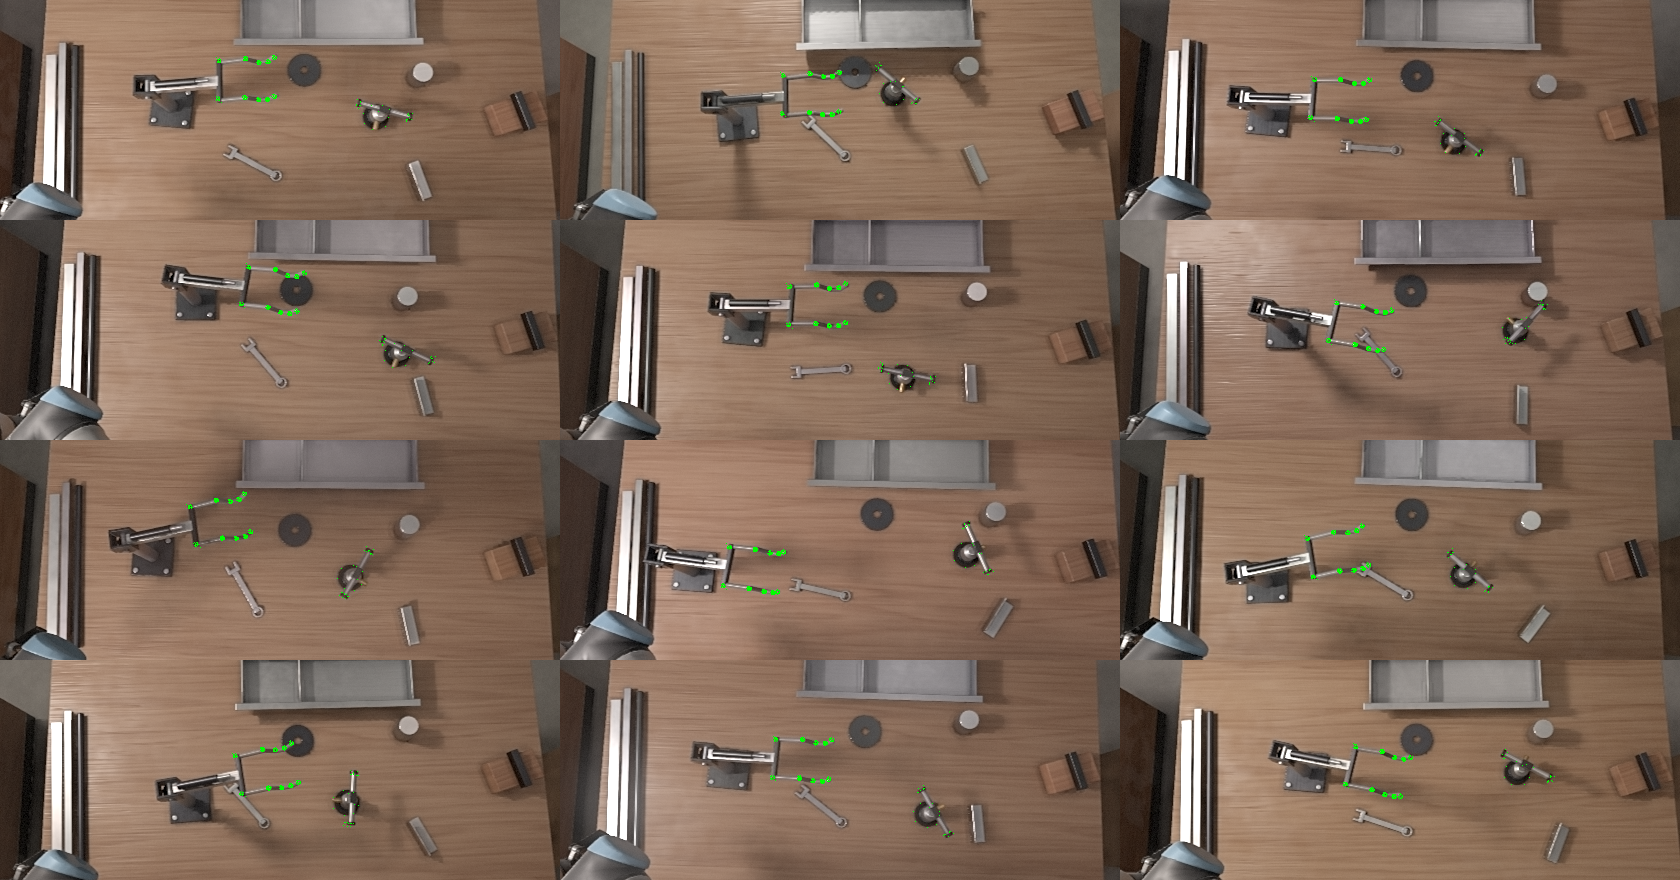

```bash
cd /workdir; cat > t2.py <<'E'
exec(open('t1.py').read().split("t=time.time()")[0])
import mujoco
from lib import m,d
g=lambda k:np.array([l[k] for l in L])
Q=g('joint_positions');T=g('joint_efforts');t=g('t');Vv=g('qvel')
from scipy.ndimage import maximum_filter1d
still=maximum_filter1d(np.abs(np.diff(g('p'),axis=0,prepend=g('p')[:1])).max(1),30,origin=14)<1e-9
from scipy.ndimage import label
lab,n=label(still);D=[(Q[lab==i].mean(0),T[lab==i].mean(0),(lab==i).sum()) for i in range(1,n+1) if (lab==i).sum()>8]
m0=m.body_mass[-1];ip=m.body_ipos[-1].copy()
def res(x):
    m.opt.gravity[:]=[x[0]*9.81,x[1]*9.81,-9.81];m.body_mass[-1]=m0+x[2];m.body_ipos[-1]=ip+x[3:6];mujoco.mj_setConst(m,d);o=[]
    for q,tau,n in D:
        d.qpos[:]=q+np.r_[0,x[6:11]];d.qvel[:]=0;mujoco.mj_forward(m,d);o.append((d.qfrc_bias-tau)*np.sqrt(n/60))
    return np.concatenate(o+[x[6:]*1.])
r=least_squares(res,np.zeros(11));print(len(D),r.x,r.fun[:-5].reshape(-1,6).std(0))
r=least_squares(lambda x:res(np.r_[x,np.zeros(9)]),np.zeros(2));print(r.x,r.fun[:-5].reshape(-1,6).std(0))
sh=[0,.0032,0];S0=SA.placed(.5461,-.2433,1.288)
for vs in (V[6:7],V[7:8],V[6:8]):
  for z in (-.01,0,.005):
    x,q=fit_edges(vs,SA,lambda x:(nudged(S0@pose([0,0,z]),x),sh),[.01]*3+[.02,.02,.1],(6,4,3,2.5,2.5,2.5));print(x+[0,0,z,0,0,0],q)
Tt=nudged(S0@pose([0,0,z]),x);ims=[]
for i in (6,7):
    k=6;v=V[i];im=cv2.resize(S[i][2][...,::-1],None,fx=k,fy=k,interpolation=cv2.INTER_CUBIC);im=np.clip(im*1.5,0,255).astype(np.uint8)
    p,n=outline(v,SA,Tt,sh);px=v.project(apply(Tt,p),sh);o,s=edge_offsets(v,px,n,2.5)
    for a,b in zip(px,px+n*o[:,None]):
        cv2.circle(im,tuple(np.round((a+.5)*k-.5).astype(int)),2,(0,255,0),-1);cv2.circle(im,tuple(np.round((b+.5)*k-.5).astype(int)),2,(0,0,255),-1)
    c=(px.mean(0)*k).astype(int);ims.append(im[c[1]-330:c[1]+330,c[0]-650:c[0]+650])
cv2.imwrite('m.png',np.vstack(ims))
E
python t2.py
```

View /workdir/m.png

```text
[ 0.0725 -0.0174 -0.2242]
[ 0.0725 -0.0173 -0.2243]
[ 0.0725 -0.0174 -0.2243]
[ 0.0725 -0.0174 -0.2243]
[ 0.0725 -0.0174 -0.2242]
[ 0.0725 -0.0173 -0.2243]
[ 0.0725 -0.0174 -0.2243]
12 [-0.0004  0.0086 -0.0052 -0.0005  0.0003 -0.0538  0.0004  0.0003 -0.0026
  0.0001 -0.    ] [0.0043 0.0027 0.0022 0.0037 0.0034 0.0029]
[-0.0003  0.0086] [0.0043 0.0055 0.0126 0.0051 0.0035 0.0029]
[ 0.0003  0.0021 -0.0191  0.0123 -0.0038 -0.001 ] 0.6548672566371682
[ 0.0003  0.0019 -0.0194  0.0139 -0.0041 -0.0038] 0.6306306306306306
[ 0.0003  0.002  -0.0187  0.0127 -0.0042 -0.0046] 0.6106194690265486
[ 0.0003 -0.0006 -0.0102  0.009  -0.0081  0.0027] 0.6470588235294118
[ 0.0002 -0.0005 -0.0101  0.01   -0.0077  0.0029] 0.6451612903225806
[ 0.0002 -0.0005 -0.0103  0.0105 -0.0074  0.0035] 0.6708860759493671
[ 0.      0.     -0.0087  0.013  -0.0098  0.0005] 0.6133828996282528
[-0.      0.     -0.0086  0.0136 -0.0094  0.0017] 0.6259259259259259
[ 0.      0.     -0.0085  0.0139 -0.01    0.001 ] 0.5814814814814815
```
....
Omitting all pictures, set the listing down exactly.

```bash
cd /workdir; cat > t2.py <<'E'
exec(open('t1.py').read().split("t=time.time()")[0])
import mujoco
from lib import m,d
g=lambda k:np.array([l[k] for l in L])
Q=g('joint_positions');T=g('joint_efforts');t=g('t');Vv=g('qvel')
from scipy.ndimage import maximum_filter1d
still=maximum_filter1d(np.abs(np.diff(g('p'),axis=0,prepend=g('p')[:1])).max(1),30,origin=14)<1e-9
from scipy.ndimage import label
lab,n=label(still);D=[(Q[lab==i].mean(0),T[lab==i].mean(0),(lab==i).sum()) for i in range(1,n+1) if (lab==i).sum()>8]
m0=m.body_mass[-1];ip=m.body_ipos[-1].copy()
def res(x):
    m.opt.gravity[:]=[x[0]*9.81,x[1]*9.81,-9.81];m.body_mass[-1]=m0+x[2];m.body_ipos[-1]=ip+x[3:6];mujoco.mj_setConst(m,d);o=[]
    for q,tau,n in D:
        d.qpos[:]=q+np.r_[0,x[6:11]];d.qvel[:]=0;mujoco.mj_forward(m,d);o.append((d.qfrc_bias-tau)*np.sqrt(n/60))
    return np.concatenate(o+[x[6:]*1.])
r=least_squares(res,np.zeros(11));print(len(D),r.x,r.fun[:-5].reshape(-1,6).std(0))
r=least_squares(lambda x:res(np.r_[x,np.zeros(9)]),np.zeros(2));print(r.x,r.fun[:-5].reshape(-1,6).std(0))
sh=[0,.0032,0];S0=SA.placed(.5461,-.2433,1.288)
for vs in (V[6:7],V[7:8],V[6:8]):
  for z in (-.01,0,.005):
    x,q=fit_edges(vs,SA,lambda x:(nudged(S0@pose([0,0,z]),x),sh),[.01]*3+[.02,.02,.1],(6,4,3,2.5,2.5,2.5));print(x+[0,0,z,0,0,0],q)
Tt=nudged(S0@pose([0,0,z]),x);ims=[]
for i in (6,7):
    k=6;v=V[i];im=cv2.resize(S[i][2][...,::-1],None,fx=k,fy=k,interpolation=cv2.INTER_CUBIC);im=np.clip(im*1.5,0,255).astype(np.uint8)
    p,n=outline(v,SA,Tt,sh);px=v.project(apply(Tt,p),sh);o,s=edge_offsets(v,px,n,2.5)
    for a,b in zip(px,px+n*o[:,None]):
        cv2.circle(im,tuple(np.round((a+.5)*k-.5).astype(int)),2,(0,255,0),-1);cv2.circle(im,tuple(np.round((b+.5)*k-.5).astype(int)),2,(0,0,255),-1)
    c=(px.mean(0)*k).astype(int);ims.append(im[c[1]-330:c[1]+330,c[0]-650:c[0]+650])
cv2.imwrite('m.png',np.vstack(ims))
E
python t2.py
```

View /workdir/m.png

```text
[ 0.0725 -0.0174 -0.2242]
[ 0.0725 -0.0173 -0.2243]
[ 0.0725 -0.0174 -0.2243]
[ 0.0725 -0.0174 -0.2243]
[ 0.0725 -0.0174 -0.2242]
[ 0.0725 -0.0173 -0.2243]
[ 0.0725 -0.0174 -0.2243]
12 [-0.0004  0.0086 -0.0052 -0.0005  0.0003 -0.0538  0.0004  0.0003 -0.0026
  0.0001 -0.    ] [0.0043 0.0027 0.0022 0.0037 0.0034 0.0029]
[-0.0003  0.0086] [0.0043 0.0055 0.0126 0.0051 0.0035 0.0029]
[ 0.0003  0.0021 -0.0191  0.0123 -0.0038 -0.001 ] 0.6548672566371682
[ 0.0003  0.0019 -0.0194  0.0139 -0.0041 -0.0038] 0.6306306306306306
[ 0.0003  0.002  -0.0187  0.0127 -0.0042 -0.0046] 0.6106194690265486
[ 0.0003 -0.0006 -0.0102  0.009  -0.0081  0.0027] 0.6470588235294118
[ 0.0002 -0.0005 -0.0101  0.01   -0.0077  0.0029] 0.6451612903225806
[ 0.0002 -0.0005 -0.0103  0.0105 -0.0074  0.0035] 0.6708860759493671
[ 0.      0.     -0.0087  0.013  -0.0098  0.0005] 0.6133828996282528
[-0.      0.     -0.0086  0.0136 -0.0094  0.0017] 0.6259259259259259
[ 0.      0.     -0.0085  0.0139 -0.01    0.001 ] 0.5814814814814815
```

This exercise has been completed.